In an addictive relationship, one partner is self-centered and focused only on their desires, while the other partner is dependent and other-centered, willing to mirror the other partner. Below I have listed seven signs you may be in an addictive relationship.

Dishonesty. Neither of the partners say how they really feel, and they even lie about what they want on a regular basis. Communication completely drops off.

Unrealistic Expectations. Both partners truly believe that the other one will solve all of their problems with body image, self-esteem, family, and other life problems. They both believe, the more self-centered partner especially, that the right relationship will make everything better.

Instant Gratification. The self-centered partner expects the other to be there every time they feel sad, and that the partner needs to make them feel happy, almost like a drug rather than a human.

Compulsive Control. The selfless partner must act a certain way, or the self-centered partner will threaten to leave the relationship. Both partners also feel pressured to stay in the relationship, and that it is not a choice to be together.

Lack of Trust.
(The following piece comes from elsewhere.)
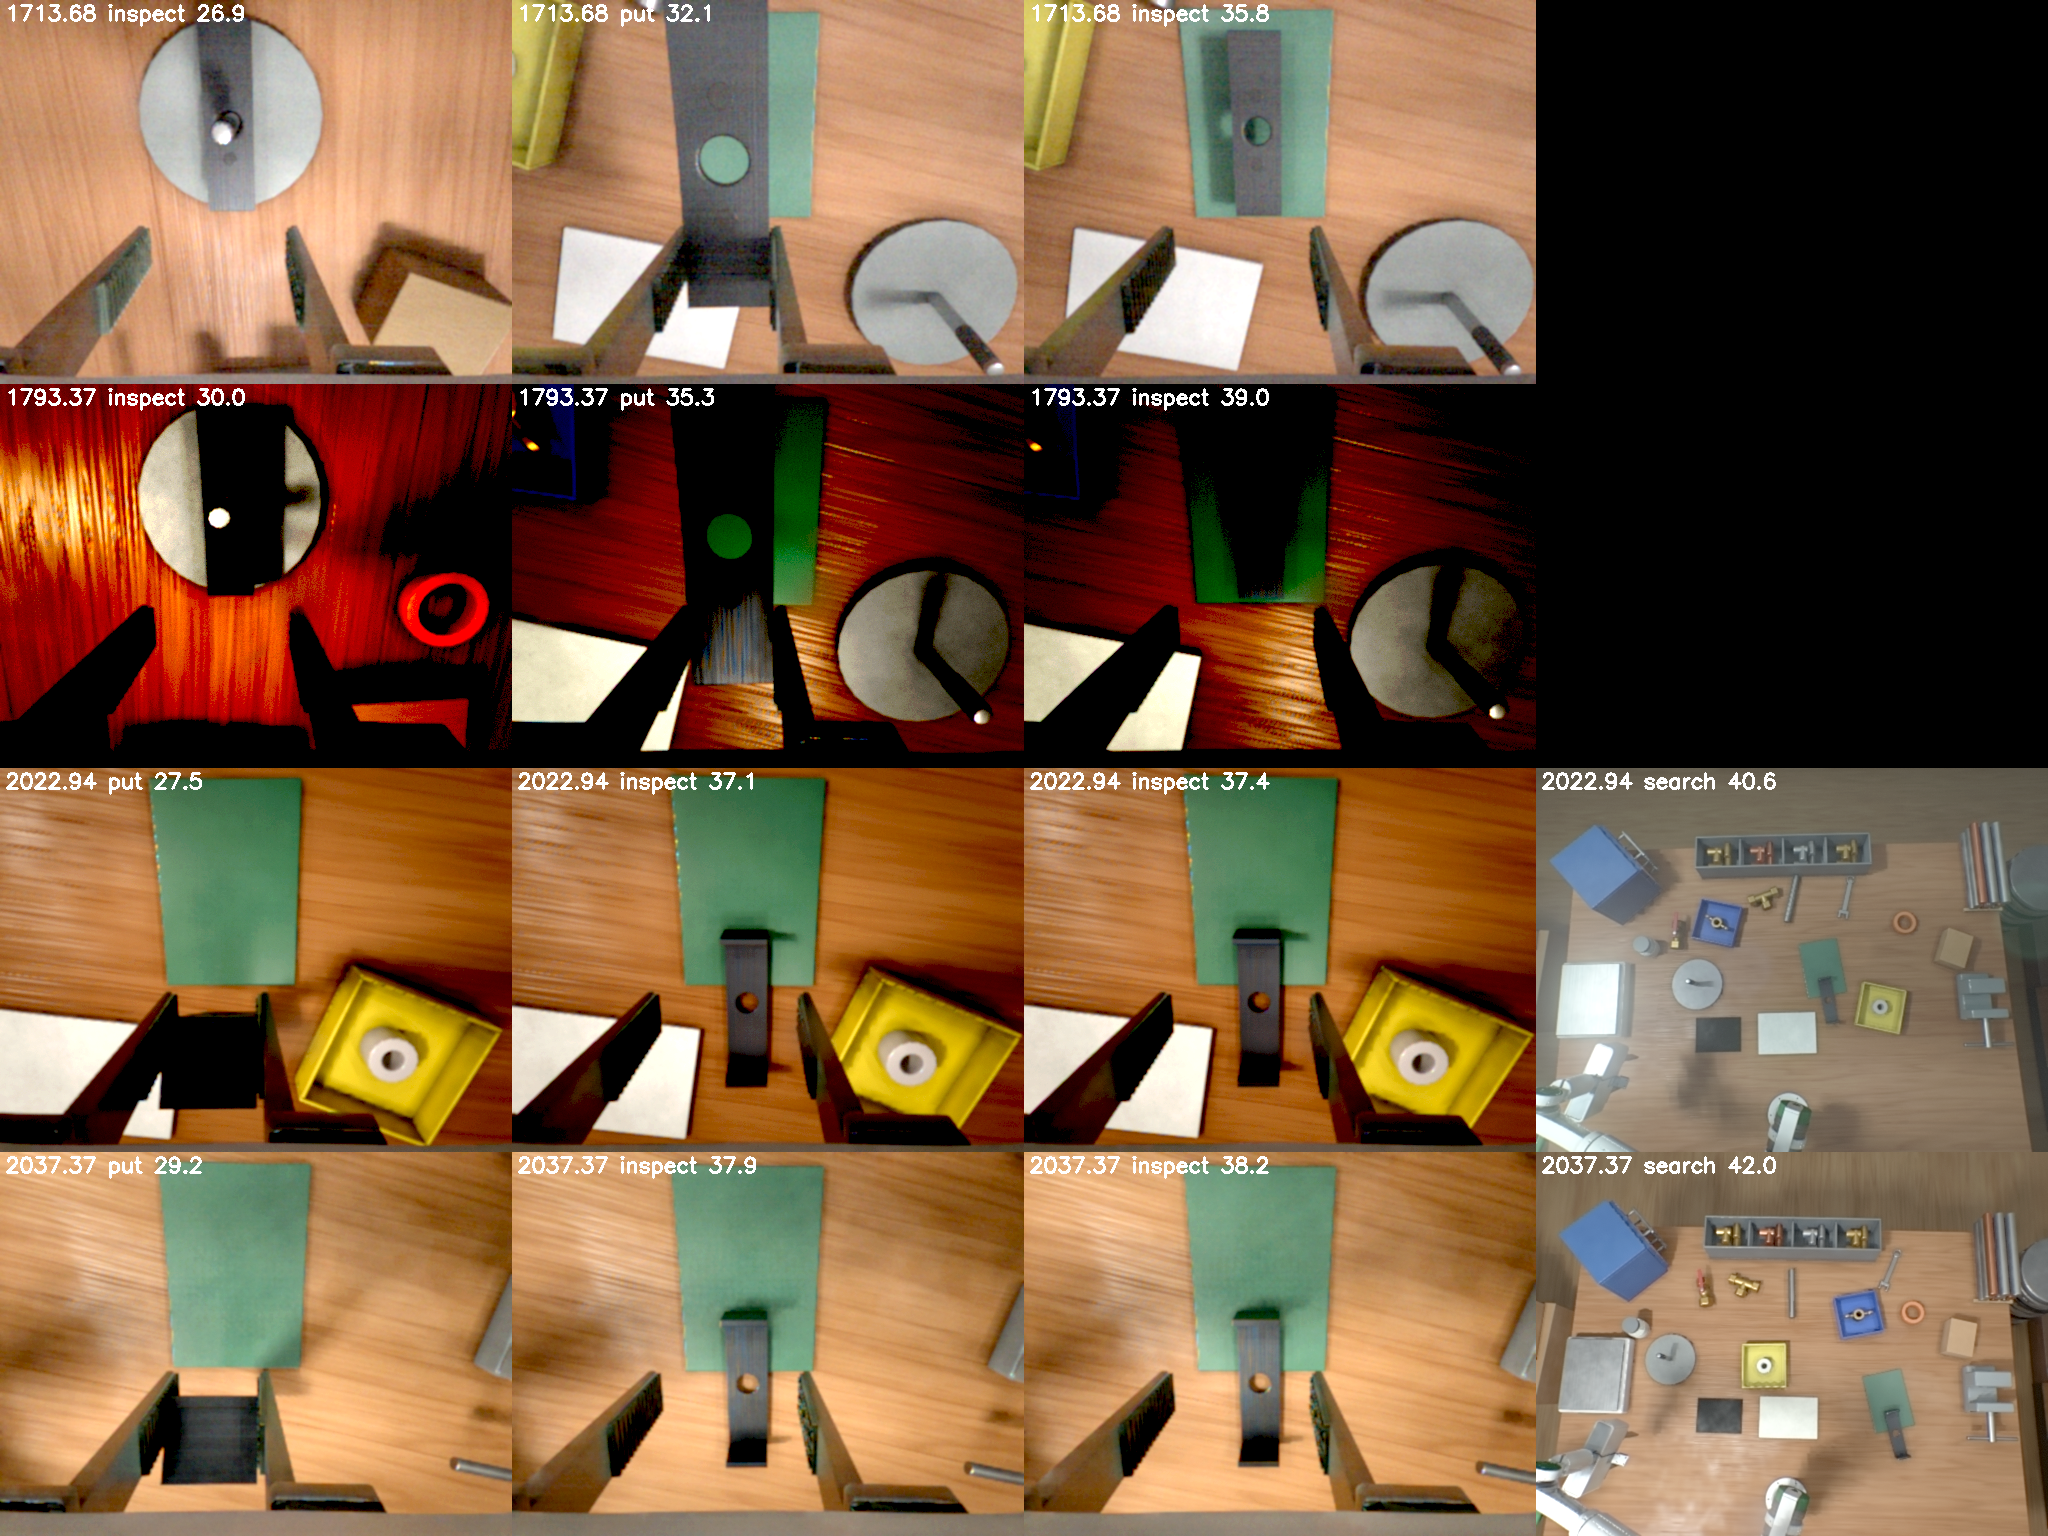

Neither partner trusts each other to support the other when there is a problem. They also do not believe that the other person loves or trusts them, and that all feelings are not genuine. It is at this point that the partners usually acknowledge that they are in an addictive relationship, but feel obligated to stay together.

Social Isolation. Plain and simple, people in addictive relationships wish to be left alone. Family and friends are not invited into the relationship, as the partners are usually too concerned with their own problems and emotions in the addictive relationship to feel that friends are necessary or can help with the situation.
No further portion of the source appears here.